March has me well on the way to a record year in terms of the number of books I’ve read. I think I can safely say that this blog has had a definite impact on my reading patterns. However, as with last month, I’m still acquiring books faster than I’m reading them. The pile in the photo above came courtesy of a giveaway by Katherine of Ventureadlaxre.
Mt TBR status
Mt TBR @ 1 January 2015: 202
Mt TBR @ 28 February 2015: 211
Mt TBR @ 31 March 2015: 215
14. The Lost Zodiac by Catherine Tennant.
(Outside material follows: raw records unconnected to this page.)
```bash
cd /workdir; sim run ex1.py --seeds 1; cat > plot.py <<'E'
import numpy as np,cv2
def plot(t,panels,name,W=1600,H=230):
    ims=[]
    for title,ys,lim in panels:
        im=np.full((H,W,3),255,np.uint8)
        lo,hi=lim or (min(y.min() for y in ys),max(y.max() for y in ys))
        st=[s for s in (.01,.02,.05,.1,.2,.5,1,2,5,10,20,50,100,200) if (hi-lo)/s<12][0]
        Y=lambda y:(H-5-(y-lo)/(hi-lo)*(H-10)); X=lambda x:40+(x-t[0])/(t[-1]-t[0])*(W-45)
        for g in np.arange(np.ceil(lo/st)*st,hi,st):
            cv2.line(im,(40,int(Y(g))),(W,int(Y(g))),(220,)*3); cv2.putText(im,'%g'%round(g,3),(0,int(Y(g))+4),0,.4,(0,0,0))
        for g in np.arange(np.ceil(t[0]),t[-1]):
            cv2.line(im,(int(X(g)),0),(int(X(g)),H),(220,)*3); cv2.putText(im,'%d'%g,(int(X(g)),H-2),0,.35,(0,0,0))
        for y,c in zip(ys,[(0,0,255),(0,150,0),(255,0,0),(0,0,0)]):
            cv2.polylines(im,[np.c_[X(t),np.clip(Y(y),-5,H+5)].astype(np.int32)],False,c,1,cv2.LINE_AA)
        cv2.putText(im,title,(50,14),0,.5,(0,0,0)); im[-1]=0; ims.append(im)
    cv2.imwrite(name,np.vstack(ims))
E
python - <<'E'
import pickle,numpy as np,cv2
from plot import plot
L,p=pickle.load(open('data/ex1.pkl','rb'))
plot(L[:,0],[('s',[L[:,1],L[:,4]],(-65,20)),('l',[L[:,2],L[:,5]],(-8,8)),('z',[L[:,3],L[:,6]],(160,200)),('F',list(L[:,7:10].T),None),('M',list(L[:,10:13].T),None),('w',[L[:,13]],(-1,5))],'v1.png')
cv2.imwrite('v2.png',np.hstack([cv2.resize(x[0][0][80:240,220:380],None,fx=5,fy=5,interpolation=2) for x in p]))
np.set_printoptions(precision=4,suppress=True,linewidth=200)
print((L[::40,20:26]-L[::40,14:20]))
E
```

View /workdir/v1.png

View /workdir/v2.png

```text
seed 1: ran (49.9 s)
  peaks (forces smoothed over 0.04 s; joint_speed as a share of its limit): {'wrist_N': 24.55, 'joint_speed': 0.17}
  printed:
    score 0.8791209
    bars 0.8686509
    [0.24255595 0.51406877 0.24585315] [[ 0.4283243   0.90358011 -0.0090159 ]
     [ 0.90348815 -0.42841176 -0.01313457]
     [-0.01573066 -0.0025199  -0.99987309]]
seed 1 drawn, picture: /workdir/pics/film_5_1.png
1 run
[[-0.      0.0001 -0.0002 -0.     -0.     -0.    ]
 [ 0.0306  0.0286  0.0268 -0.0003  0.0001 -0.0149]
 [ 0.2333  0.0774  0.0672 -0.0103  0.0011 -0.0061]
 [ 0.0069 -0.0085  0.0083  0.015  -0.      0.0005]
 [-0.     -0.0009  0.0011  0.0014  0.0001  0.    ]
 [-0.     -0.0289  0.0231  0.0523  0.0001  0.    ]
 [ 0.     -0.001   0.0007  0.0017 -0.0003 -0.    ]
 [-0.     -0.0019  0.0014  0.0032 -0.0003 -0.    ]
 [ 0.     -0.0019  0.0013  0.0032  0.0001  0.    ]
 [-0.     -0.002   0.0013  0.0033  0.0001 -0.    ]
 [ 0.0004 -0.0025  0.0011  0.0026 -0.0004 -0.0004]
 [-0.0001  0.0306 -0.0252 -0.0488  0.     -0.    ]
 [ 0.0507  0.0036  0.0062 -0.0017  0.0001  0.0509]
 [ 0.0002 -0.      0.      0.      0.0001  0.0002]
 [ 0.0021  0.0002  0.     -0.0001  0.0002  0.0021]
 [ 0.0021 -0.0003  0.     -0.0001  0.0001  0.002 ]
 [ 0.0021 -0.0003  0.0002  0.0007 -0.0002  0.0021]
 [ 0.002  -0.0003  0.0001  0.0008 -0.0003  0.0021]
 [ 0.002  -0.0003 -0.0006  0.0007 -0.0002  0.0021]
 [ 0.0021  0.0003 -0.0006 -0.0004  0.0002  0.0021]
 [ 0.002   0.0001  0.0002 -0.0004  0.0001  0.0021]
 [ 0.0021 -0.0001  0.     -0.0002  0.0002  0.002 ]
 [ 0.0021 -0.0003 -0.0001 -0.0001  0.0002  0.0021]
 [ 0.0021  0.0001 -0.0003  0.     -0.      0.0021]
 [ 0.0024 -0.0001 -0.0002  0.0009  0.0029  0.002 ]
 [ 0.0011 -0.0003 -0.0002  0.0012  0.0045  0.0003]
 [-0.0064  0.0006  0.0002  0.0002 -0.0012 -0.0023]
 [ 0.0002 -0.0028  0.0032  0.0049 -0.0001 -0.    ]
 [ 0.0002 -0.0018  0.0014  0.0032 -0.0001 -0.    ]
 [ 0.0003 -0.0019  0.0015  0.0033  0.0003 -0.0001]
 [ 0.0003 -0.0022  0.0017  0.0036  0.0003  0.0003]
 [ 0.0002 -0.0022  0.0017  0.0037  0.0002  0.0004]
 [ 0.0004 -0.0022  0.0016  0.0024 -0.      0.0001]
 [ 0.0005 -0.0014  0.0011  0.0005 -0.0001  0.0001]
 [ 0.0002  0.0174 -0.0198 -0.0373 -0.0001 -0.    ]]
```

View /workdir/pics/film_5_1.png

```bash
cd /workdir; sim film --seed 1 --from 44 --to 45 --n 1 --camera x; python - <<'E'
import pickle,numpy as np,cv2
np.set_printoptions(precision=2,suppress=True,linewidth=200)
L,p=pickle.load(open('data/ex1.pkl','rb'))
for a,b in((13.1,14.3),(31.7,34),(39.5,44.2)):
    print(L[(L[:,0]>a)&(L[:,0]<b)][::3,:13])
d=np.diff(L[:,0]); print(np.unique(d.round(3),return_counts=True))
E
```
A non-fiction book on the astrological properties of constellations not considered part of the traditional zodiac. Too vague to get past my scepticism.
15. Be With Me by Becca Lusher. Review forthcoming.
16. Paradise City by C.J. Duggan. My first foray into New Adult. It didn’t sell me, though I’m willing to give the genre the benefit of a doubt. This book relied too much on the humiliation of its characters for my taste.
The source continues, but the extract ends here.